Sesi strategis tingkat tinggi mempertemukan Shri Abhishek Singh, Sekretaris Tambahan, MeitY, CEO Misi IndiaAI dan DG, NIC, dalam perbincangan dengan Shri Vishal Dhupar, Direktur Pelaksana - Asia Selatan, NVIDIA, yang dimoderatori oleh Shri Sameer Jain, Direktur Pelaksana, Primus Partners. Diskusi ini membahas strategi India untuk mendemokratisasi infrastruktur AI, memperkuat kolaborasi publik-swasta, memungkinkan inovasi dalam skala besar, dan memajukan penciptaan AI Safety Commons global sembari membangun kapasitas sektor publik untuk AI yang bertanggung jawab dan tepercaya.

Kavita Bhatia, Ilmuwan ‘G’, Koordinator Grup, MeitY; COO Misi IndiaAI mempresentasikan gambaran umum Misi IndiaAI dan menguraikan visi dan prioritas India AI Impact Summit 2026

Konferensi ini juga menampilkan sesi tentang “Perspektif tentang AI Global, AI Nasional, dan AI Regional”, yang dibawakan oleh Sh. Avinash Sharma, Profesor, IIT Jodhpur, yang menyoroti bagaimana lembaga penelitian regional dapat memainkan peran penting dalam membentuk solusi AI yang relevan dan sesuai dengan konteks global.

Sesi tematik paralel membahas aplikasi AI di dunia nyata di seluruh tata kelola, infrastruktur, inovasi, etika, dan ketenagakerjaan.

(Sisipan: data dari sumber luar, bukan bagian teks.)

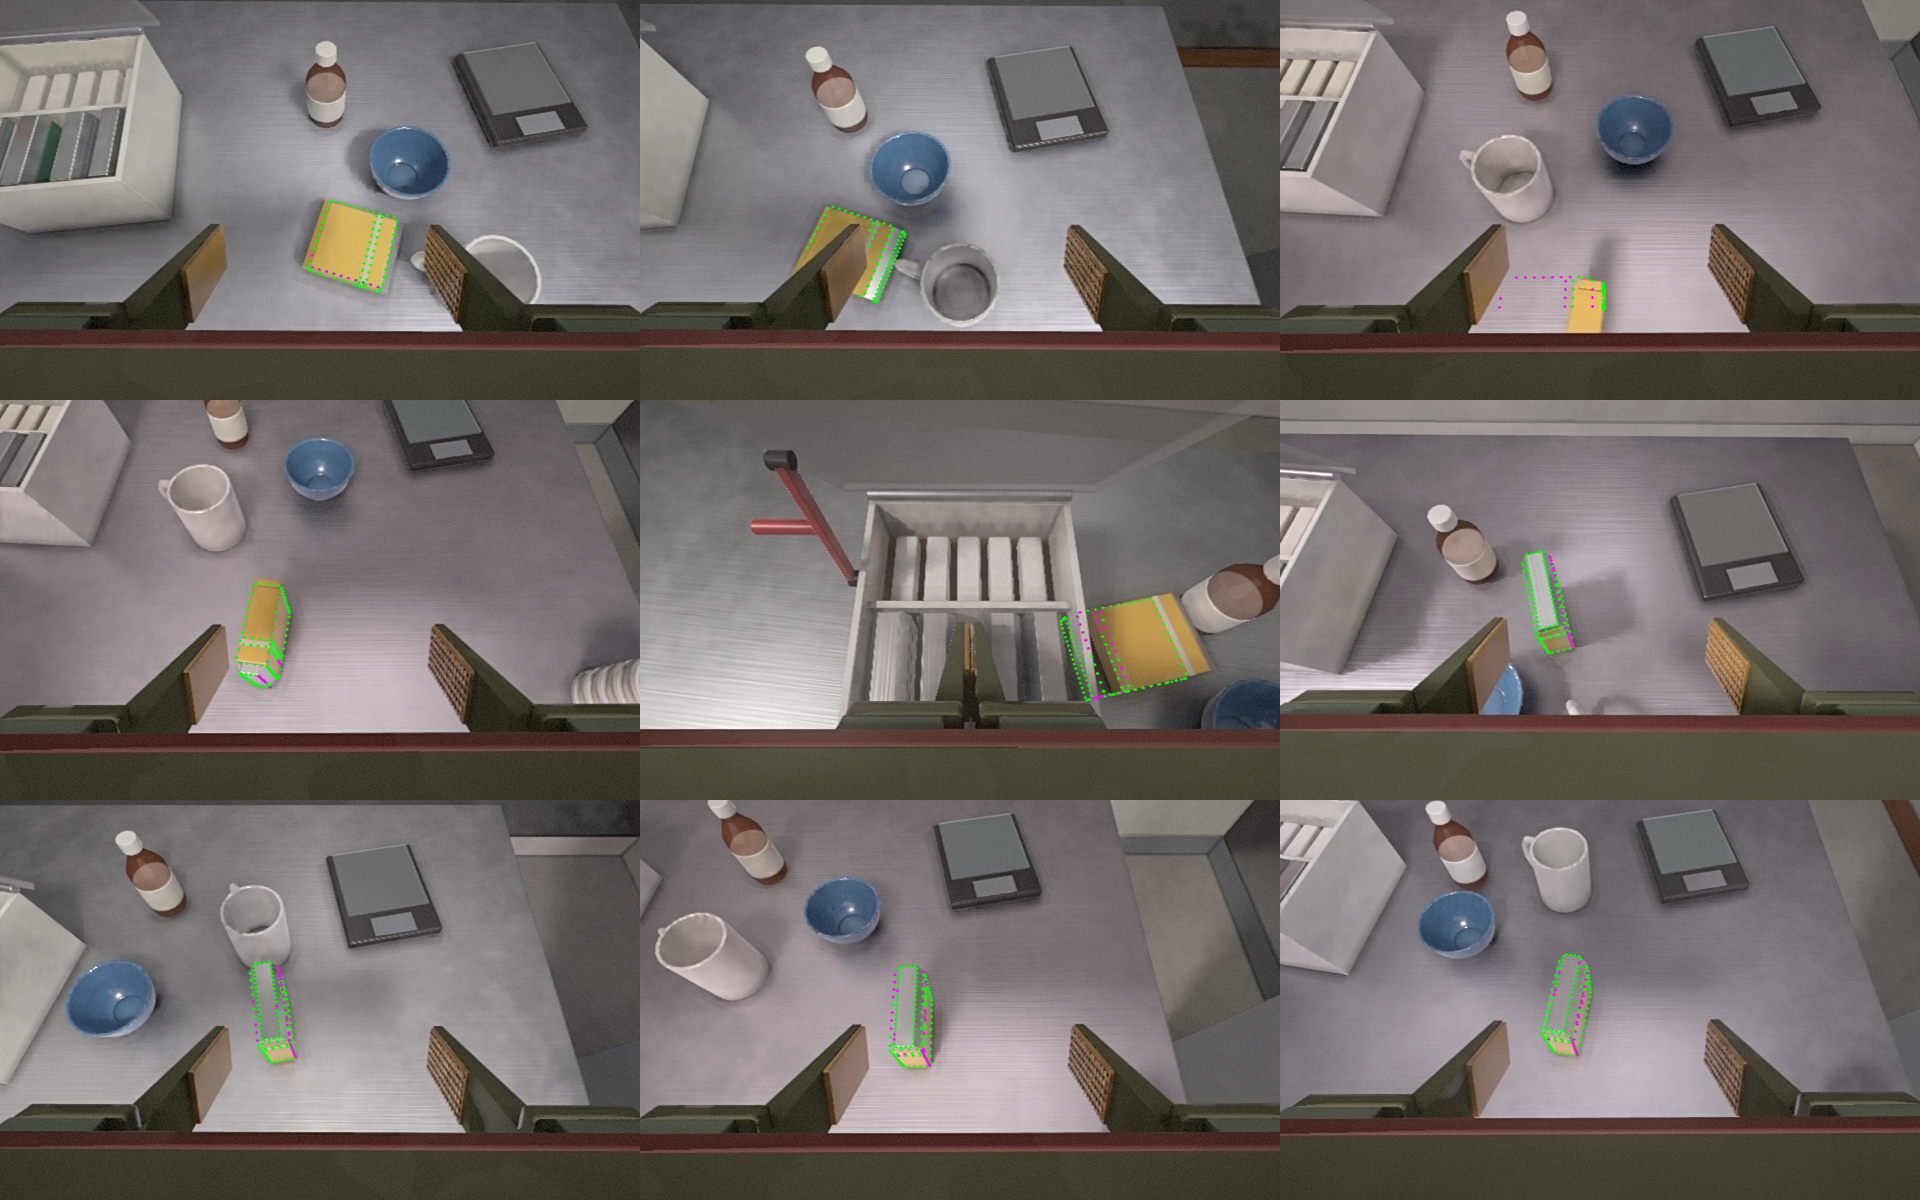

Konferensi Dampak AI Regional Rajasthan berfungsi sebagai tonggak regional yang signifikan menjelang India AI Impact Summit 2026, yang memperkuat komitmen India dalam memanfaatkan AI untuk kepentingan publik, pertumbuhan inklusif, dan pembangunan berkelanjutan di seluruh wilayah.